Now you need to follow several steps
1. Define the model by calling `SARIMAX()` and passing in the model parameters: p, d, and q parameters, and P, D, and Q parameters.
1. The model is prepared on the training data by calling the fit() function.
2. Predictions can be made by calling the `forecast()` function and specifying the number of steps (the `horizon`) to forecast
> 🎓 What are all these parameters for? In an ARIMA model there are 3 parameters that are used to help model the major aspects of a time series: seasonality, trend, and noise. These parameters are:
`p`: the parameter associated with the auto-regressive aspect of the model, which incorporates *past* values.

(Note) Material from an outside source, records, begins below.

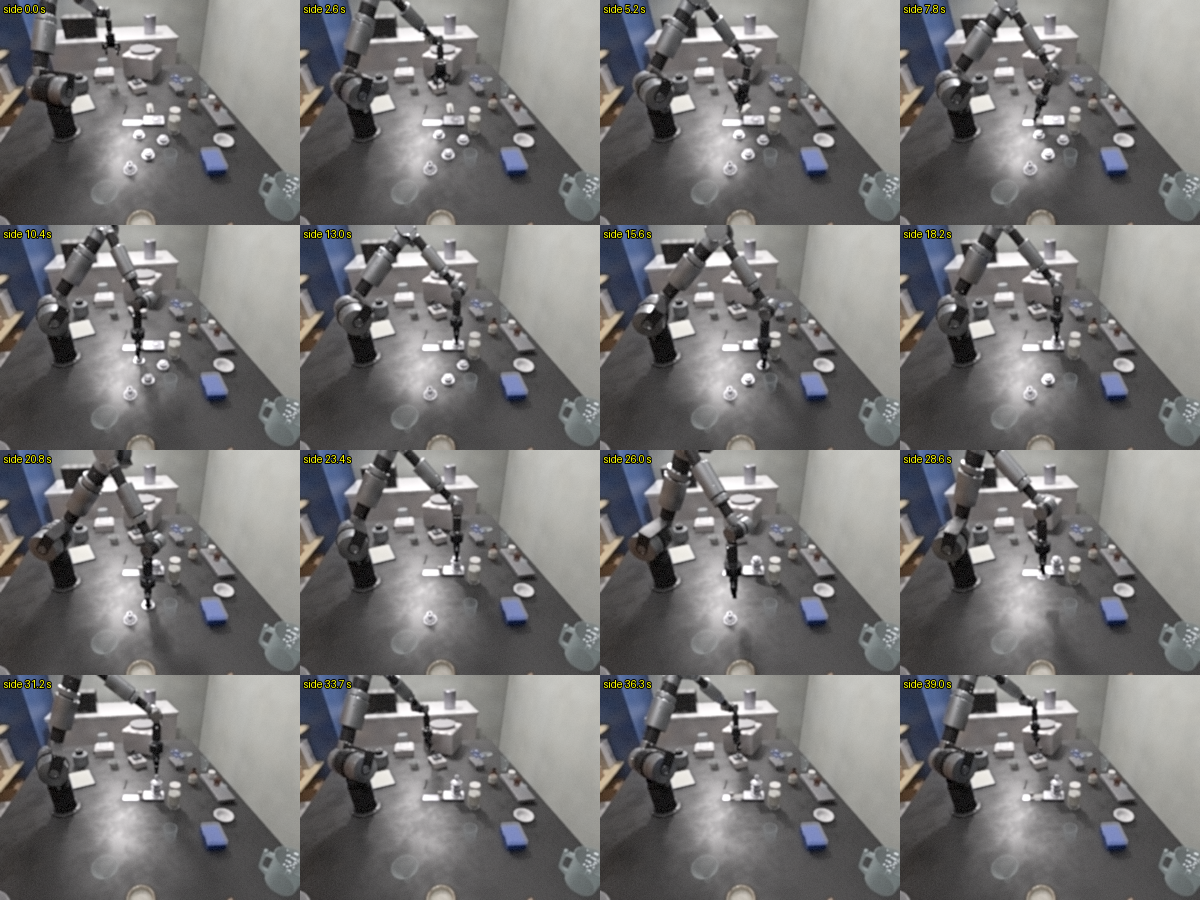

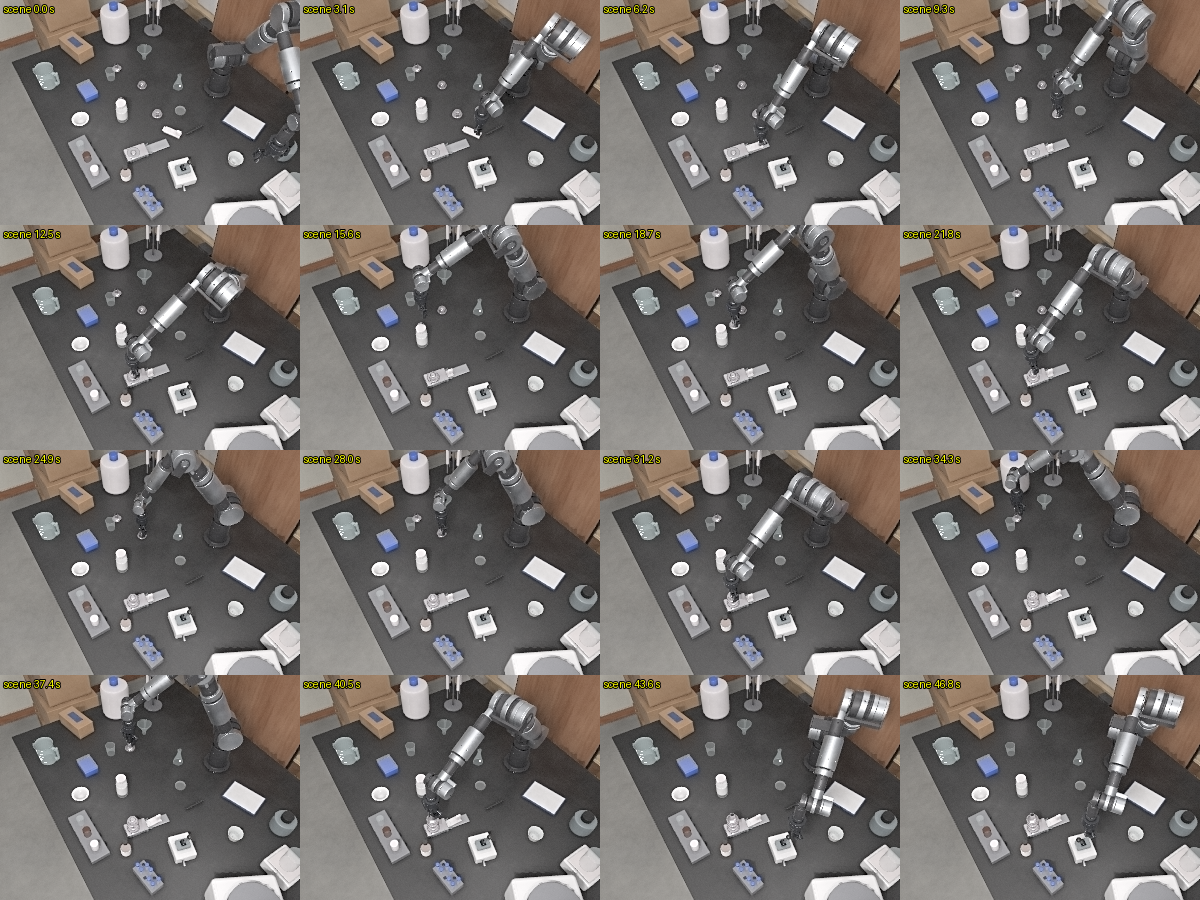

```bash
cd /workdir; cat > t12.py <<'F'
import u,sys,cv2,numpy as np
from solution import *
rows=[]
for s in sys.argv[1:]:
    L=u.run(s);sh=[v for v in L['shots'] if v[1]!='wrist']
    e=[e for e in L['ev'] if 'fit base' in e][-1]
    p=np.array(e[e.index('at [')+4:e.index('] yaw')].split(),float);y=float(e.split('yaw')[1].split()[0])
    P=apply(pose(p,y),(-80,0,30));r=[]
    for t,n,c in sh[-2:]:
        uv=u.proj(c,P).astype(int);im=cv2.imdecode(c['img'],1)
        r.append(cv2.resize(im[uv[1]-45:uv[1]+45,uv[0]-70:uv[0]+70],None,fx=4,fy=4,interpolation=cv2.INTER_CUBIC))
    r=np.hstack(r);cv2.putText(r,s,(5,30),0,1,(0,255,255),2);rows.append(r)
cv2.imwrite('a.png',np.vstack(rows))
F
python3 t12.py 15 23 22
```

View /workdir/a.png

`d`: the parameter associated with the integrated part of the model, which affects the amount of *differencing* (🎓 remember differencing 👆?) to apply to a time series.
`q`: the parameter associated with the moving-average part of the model.
> Note: If your data has a seasonal aspect - which this one does - , we use a seasonal ARIMA model (SARIMA). In that case you need to use another set of parameters: `P`, `D`, and `Q` which describe the same associations as `p`, `d`, and `q`, but correspond to the seasonal components of the model.
Start by setting your preferred horizon value. Let's try 3 hours:
```python
# Specify the number of steps to forecast ahead
HORIZON = 3
print('Forecasting horizon:', HORIZON, 'hours')
```
Selecting the best values for an ARIMA model's parameters can be challenging as it's somewhat subjective and time intensive. You might consider using an `auto_arima()` function from the [`pyramid` library](https://alkaline-ml.com/pmdarima/0.9.0/modules/generated/pyramid.arima.auto_arima.html), but for now try some manual selections to find a good model.
```python
order = (4, 1, 0)
seasonal_order = (1, 1, 0, 24)
model = SARIMAX(endog=train, order=order, seasonal_order=seasonal_order)
results = model.fit()
print(results.summary())
```
TODO: Explain these results and show residuals
Add a challenge for students to work on collaboratively in class to enhance the project
You've built your first model! Now we need to find a way to evaluate it.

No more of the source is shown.